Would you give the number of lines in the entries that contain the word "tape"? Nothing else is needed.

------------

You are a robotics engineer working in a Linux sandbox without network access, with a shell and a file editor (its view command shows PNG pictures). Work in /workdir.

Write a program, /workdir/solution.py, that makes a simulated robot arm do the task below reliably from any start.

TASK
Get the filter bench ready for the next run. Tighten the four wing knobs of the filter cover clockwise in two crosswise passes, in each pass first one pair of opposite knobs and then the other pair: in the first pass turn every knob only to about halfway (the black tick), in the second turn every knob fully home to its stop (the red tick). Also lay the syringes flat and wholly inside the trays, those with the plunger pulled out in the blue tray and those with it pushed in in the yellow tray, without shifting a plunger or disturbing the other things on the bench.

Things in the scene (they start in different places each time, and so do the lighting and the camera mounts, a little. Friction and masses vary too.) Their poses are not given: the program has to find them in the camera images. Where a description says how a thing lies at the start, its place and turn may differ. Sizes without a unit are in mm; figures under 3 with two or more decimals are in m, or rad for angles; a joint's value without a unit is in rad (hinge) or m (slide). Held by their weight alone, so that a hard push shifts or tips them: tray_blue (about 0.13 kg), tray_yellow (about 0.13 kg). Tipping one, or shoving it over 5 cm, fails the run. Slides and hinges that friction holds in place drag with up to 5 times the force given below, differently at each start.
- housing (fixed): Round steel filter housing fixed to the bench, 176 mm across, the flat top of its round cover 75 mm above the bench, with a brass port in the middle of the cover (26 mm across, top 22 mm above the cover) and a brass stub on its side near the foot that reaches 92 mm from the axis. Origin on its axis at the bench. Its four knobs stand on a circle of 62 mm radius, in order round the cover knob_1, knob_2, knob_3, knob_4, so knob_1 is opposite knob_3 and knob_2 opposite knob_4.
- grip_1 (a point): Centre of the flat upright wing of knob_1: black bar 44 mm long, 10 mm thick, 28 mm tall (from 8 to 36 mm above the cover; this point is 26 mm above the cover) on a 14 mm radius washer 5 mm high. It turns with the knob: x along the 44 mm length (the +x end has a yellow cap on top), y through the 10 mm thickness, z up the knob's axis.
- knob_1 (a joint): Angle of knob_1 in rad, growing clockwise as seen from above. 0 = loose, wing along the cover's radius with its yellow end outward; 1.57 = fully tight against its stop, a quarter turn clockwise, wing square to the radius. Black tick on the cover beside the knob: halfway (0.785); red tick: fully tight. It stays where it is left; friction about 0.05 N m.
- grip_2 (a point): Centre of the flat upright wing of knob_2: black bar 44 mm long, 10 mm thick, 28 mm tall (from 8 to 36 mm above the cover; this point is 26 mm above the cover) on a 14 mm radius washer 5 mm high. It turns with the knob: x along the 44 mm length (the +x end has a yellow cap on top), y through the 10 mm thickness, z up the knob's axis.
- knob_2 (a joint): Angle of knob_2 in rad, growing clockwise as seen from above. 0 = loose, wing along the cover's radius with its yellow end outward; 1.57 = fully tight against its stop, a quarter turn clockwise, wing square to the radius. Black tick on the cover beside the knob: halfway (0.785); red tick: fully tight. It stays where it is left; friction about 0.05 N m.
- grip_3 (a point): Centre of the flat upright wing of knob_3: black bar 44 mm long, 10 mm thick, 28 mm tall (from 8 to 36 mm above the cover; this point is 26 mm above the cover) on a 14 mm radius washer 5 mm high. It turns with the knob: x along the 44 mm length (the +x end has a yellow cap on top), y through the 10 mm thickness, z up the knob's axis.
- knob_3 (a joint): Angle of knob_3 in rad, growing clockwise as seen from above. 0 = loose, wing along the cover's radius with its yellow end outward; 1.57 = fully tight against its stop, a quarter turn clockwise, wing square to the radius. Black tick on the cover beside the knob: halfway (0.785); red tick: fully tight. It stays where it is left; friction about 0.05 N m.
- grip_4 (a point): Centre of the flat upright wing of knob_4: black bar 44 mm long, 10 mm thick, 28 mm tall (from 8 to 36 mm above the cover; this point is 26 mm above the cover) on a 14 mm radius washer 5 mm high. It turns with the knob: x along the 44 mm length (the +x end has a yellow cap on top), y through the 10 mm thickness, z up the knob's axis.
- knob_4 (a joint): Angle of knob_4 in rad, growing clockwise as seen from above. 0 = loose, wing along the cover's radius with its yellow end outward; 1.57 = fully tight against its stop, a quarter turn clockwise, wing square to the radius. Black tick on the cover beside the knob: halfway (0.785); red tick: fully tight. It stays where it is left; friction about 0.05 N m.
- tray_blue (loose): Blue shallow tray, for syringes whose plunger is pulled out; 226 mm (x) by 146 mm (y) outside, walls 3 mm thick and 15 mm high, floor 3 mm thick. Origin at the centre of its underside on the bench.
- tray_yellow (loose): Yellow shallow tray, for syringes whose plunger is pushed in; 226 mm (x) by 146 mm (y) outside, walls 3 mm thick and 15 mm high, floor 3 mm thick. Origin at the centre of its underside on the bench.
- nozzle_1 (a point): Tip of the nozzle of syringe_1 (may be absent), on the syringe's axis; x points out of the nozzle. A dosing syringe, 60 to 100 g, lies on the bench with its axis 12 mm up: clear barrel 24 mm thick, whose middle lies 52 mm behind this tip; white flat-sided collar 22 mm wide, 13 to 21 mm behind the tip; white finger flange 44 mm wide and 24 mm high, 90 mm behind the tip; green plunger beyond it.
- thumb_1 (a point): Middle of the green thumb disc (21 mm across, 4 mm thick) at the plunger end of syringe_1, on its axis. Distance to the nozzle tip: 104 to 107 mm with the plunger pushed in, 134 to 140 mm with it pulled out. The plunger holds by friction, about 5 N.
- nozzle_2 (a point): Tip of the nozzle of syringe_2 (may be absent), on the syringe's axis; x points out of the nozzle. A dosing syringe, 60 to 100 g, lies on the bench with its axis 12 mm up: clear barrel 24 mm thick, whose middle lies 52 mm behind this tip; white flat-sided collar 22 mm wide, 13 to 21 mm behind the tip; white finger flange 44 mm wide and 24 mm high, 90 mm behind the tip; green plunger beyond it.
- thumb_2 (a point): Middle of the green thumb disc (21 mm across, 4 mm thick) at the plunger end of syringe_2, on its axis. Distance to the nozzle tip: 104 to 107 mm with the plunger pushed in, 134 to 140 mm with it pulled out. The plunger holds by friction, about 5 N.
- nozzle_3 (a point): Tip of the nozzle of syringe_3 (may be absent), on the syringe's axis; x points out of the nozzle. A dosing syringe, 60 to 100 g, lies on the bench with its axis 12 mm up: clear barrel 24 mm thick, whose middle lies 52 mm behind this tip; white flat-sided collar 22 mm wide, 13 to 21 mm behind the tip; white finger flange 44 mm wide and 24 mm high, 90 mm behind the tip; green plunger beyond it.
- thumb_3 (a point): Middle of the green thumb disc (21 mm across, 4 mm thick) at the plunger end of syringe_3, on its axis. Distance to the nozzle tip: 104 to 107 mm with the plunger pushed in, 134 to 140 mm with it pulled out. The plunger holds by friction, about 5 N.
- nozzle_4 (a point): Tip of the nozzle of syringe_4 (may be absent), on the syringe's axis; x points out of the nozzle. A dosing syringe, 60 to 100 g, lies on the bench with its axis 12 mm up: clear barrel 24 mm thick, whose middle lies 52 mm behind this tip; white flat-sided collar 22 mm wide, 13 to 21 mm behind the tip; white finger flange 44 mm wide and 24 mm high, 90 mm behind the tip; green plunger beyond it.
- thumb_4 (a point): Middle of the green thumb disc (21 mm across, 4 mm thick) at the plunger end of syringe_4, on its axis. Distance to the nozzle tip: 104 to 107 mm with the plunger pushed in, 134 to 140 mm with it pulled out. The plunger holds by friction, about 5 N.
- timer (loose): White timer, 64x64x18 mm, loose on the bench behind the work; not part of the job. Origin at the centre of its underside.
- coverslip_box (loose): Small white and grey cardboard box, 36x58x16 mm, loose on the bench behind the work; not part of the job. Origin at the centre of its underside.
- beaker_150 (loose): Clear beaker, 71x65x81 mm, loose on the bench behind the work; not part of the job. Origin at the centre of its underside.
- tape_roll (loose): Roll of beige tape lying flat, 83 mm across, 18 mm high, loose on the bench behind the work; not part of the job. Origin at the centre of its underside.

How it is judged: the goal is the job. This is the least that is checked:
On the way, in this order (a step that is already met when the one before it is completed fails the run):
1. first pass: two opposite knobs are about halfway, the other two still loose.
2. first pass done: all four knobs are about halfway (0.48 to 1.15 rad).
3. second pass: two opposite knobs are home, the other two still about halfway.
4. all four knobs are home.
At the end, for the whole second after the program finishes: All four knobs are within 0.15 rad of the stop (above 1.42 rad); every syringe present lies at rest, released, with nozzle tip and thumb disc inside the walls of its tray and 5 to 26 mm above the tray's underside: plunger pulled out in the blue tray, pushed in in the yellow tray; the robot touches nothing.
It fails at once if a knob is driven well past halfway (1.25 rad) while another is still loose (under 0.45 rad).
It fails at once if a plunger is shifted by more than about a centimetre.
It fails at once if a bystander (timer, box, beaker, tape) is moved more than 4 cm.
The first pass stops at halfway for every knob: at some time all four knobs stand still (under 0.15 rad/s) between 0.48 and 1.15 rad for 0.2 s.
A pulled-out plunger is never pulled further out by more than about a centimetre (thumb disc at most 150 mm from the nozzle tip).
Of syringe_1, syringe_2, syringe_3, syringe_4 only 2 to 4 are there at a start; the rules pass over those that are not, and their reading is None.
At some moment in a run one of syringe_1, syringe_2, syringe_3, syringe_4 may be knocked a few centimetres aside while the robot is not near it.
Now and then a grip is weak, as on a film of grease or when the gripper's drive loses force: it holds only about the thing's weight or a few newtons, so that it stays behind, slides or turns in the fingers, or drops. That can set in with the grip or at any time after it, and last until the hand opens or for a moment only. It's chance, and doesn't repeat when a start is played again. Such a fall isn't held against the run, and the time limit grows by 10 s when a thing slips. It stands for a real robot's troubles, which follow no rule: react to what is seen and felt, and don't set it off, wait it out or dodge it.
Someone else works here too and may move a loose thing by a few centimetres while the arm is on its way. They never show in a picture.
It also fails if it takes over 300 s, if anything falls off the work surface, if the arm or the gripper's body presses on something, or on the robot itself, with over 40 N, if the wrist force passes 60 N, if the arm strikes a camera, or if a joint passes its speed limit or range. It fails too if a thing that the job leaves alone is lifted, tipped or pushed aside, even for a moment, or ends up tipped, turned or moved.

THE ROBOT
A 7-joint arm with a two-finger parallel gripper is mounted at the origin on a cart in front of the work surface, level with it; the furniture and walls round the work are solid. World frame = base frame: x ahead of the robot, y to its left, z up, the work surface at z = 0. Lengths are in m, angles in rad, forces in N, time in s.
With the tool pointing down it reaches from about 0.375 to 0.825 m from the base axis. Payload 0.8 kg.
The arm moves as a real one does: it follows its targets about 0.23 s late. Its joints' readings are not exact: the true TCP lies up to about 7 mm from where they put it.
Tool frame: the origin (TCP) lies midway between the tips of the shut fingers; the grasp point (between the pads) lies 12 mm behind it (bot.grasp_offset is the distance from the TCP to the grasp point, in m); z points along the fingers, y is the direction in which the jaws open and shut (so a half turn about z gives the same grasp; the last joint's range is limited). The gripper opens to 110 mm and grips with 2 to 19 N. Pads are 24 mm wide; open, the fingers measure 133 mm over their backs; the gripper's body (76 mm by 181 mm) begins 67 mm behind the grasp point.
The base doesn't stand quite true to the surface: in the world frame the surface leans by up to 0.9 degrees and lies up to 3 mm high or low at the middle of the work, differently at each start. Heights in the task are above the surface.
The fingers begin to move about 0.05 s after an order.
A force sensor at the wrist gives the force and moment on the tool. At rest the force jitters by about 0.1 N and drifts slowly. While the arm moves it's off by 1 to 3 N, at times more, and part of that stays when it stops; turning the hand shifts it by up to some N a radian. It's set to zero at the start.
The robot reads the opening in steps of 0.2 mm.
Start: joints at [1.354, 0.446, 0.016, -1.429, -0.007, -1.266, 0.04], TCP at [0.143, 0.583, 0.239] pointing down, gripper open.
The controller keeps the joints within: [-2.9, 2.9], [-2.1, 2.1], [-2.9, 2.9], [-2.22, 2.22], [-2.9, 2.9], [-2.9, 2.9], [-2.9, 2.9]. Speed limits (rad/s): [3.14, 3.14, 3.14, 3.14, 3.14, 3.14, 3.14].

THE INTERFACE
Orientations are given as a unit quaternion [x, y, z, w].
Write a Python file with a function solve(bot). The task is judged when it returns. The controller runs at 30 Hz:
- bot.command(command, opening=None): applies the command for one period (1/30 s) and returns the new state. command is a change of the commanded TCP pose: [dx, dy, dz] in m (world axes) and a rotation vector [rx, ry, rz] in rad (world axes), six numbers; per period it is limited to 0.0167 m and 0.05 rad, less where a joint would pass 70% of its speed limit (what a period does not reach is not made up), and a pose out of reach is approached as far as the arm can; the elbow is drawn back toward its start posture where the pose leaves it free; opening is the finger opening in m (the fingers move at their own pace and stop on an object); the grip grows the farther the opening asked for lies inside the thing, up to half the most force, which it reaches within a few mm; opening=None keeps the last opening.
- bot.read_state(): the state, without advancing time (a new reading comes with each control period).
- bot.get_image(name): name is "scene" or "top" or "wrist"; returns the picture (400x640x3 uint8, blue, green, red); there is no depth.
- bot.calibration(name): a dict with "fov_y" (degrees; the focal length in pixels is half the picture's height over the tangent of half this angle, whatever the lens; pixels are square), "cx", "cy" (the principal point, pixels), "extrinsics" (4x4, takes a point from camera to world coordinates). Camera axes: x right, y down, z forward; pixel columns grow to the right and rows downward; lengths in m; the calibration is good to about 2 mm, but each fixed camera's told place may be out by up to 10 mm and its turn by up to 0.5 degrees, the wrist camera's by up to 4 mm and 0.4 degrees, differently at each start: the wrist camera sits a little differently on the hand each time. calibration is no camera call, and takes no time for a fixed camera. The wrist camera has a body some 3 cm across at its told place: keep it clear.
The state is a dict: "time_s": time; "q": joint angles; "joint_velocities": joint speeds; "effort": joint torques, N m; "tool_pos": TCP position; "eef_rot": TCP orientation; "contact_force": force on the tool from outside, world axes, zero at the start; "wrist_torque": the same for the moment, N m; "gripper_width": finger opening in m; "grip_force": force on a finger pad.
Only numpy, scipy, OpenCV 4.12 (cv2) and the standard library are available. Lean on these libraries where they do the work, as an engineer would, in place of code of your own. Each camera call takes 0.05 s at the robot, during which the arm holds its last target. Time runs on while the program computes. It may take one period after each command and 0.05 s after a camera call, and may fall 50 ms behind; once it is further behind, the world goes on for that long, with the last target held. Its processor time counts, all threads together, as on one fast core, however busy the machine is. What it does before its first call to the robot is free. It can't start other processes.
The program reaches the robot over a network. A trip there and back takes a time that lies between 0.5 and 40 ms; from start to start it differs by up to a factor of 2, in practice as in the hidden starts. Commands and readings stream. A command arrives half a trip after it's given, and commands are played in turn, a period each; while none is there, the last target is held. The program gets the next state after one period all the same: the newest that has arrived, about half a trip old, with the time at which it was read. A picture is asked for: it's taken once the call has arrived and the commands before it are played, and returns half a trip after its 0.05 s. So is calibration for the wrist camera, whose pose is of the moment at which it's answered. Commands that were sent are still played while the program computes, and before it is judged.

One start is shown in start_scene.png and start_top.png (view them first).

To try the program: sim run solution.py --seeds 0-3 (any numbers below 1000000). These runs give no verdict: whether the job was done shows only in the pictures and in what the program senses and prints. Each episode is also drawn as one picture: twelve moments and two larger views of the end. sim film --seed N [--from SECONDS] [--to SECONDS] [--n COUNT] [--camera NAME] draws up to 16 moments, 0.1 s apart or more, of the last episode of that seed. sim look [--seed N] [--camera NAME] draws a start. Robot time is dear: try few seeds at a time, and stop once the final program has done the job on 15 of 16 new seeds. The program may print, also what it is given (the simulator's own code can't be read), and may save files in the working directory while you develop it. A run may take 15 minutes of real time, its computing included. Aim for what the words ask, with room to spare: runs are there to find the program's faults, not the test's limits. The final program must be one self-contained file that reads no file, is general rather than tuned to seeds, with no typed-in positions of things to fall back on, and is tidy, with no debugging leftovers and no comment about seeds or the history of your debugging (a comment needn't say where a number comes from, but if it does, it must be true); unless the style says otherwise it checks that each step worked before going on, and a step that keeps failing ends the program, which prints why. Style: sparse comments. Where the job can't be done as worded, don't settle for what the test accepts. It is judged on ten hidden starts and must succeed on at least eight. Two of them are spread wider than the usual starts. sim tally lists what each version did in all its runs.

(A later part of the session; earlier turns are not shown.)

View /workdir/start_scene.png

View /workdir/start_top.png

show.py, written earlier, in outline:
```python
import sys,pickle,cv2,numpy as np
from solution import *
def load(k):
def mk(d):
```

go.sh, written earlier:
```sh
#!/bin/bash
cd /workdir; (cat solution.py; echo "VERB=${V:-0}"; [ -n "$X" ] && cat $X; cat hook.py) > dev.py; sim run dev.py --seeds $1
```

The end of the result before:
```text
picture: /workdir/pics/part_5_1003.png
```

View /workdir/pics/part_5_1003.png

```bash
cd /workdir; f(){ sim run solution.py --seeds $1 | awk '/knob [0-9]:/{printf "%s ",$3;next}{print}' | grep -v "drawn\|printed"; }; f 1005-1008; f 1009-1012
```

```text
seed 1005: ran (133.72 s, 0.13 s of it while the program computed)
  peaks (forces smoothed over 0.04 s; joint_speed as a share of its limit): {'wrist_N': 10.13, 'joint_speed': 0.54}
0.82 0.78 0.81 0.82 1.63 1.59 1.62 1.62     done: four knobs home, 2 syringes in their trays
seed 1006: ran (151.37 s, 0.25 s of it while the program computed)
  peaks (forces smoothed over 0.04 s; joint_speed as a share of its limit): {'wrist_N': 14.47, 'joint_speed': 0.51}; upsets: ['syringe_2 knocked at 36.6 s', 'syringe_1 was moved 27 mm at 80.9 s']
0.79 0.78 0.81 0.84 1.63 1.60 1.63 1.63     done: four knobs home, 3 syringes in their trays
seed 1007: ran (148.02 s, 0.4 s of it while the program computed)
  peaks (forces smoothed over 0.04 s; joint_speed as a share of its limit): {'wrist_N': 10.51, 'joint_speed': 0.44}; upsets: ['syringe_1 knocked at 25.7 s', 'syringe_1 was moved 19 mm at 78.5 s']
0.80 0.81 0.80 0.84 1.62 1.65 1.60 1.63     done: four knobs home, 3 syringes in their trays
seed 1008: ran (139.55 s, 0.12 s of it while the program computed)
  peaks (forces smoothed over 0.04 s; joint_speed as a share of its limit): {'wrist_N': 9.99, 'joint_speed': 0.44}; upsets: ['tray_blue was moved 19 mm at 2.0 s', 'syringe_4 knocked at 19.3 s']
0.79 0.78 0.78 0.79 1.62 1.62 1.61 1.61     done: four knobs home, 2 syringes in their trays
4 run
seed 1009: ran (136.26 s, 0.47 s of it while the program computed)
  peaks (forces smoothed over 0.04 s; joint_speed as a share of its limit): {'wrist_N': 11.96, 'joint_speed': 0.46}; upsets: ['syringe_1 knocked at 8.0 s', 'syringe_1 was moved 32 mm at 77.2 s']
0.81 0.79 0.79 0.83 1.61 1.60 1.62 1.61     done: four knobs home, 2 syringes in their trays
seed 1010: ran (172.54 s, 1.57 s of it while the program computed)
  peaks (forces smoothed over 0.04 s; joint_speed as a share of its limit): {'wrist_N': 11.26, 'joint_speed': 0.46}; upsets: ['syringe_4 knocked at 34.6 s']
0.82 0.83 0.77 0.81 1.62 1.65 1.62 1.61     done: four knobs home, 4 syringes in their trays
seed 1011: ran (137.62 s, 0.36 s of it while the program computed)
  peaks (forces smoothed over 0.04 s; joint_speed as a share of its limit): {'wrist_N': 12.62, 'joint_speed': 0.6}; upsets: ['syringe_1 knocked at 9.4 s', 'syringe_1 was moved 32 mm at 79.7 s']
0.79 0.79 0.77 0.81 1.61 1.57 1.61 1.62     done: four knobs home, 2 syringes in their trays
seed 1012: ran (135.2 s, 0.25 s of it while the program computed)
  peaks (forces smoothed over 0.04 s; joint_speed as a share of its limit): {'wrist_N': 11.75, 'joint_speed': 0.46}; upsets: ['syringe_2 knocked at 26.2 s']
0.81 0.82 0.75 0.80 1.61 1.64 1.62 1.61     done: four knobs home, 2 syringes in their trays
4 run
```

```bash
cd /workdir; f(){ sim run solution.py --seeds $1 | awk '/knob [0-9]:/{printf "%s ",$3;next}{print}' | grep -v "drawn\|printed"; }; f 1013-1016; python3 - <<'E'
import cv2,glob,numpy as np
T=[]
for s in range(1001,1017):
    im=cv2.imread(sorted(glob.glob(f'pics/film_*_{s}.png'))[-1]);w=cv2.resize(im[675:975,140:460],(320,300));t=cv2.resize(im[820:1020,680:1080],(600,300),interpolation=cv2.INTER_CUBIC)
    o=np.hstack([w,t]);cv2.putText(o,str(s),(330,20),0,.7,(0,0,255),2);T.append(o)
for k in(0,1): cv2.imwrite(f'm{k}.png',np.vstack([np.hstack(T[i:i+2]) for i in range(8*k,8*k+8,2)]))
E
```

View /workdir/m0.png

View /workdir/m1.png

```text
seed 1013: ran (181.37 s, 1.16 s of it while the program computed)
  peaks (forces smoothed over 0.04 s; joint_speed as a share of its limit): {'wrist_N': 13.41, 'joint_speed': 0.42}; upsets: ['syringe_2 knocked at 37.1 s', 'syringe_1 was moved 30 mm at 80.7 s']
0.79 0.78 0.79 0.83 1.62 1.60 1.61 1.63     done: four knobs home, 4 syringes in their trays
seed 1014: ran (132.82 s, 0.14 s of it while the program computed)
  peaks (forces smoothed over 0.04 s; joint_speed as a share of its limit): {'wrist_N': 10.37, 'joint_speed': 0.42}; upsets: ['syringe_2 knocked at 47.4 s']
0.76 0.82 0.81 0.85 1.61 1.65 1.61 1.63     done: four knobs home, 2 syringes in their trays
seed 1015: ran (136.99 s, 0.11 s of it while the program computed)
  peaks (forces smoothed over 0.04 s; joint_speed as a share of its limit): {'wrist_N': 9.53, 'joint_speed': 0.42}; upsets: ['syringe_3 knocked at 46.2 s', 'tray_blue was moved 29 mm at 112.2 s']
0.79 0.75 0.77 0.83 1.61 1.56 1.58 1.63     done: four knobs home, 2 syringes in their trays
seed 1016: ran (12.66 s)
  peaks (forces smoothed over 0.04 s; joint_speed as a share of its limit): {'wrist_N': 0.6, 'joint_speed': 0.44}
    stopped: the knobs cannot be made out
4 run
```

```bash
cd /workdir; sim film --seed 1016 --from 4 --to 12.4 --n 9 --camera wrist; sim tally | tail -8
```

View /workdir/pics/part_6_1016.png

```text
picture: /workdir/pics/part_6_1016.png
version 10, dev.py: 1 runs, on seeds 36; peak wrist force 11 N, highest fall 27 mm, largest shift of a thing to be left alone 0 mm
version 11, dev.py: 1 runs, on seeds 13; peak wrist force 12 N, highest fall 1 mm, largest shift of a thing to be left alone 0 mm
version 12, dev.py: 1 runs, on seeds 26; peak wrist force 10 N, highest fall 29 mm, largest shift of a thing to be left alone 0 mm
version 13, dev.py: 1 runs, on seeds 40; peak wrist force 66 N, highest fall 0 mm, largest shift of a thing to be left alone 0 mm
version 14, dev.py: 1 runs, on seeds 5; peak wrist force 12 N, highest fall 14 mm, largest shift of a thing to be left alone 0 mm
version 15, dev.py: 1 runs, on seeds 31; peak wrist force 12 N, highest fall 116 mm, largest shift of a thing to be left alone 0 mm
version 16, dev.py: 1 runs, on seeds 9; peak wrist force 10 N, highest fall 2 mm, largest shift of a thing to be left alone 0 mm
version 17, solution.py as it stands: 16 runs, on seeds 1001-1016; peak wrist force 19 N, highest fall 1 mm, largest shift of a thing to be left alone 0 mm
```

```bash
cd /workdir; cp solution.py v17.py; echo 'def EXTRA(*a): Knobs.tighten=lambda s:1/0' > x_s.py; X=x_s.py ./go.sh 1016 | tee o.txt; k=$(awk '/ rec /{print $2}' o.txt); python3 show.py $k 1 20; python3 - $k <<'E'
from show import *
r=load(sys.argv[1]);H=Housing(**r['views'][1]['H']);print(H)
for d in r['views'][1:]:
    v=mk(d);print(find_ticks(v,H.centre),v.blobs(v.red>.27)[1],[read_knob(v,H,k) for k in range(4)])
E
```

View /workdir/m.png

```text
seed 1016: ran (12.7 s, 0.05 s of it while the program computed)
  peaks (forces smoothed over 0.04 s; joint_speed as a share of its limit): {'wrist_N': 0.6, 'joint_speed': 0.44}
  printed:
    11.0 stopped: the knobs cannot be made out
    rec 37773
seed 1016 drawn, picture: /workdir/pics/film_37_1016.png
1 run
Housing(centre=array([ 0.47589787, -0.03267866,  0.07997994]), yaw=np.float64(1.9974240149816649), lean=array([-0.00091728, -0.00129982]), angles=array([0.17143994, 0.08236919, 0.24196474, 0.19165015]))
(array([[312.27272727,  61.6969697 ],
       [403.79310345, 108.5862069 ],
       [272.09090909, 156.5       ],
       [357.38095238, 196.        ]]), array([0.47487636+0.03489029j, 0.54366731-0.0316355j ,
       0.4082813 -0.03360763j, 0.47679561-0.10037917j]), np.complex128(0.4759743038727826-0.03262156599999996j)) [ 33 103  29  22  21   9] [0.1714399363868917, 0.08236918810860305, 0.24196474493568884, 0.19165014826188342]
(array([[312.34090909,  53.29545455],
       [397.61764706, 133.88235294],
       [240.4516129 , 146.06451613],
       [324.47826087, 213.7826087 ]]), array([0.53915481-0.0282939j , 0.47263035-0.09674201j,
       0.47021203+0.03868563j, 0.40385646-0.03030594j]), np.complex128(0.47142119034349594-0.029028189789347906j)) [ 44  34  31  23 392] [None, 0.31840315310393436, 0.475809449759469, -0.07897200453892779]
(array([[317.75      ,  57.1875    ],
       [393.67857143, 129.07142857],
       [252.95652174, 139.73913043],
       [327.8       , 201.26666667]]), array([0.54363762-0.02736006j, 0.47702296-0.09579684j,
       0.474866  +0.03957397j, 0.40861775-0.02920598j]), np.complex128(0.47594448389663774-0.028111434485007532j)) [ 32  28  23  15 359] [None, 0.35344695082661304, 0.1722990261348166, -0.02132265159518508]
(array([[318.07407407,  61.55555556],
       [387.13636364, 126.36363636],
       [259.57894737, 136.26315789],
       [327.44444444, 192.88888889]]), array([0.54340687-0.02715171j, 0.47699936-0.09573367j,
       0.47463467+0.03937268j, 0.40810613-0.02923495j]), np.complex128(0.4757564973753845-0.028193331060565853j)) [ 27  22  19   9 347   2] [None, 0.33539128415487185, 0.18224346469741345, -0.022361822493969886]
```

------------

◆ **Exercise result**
2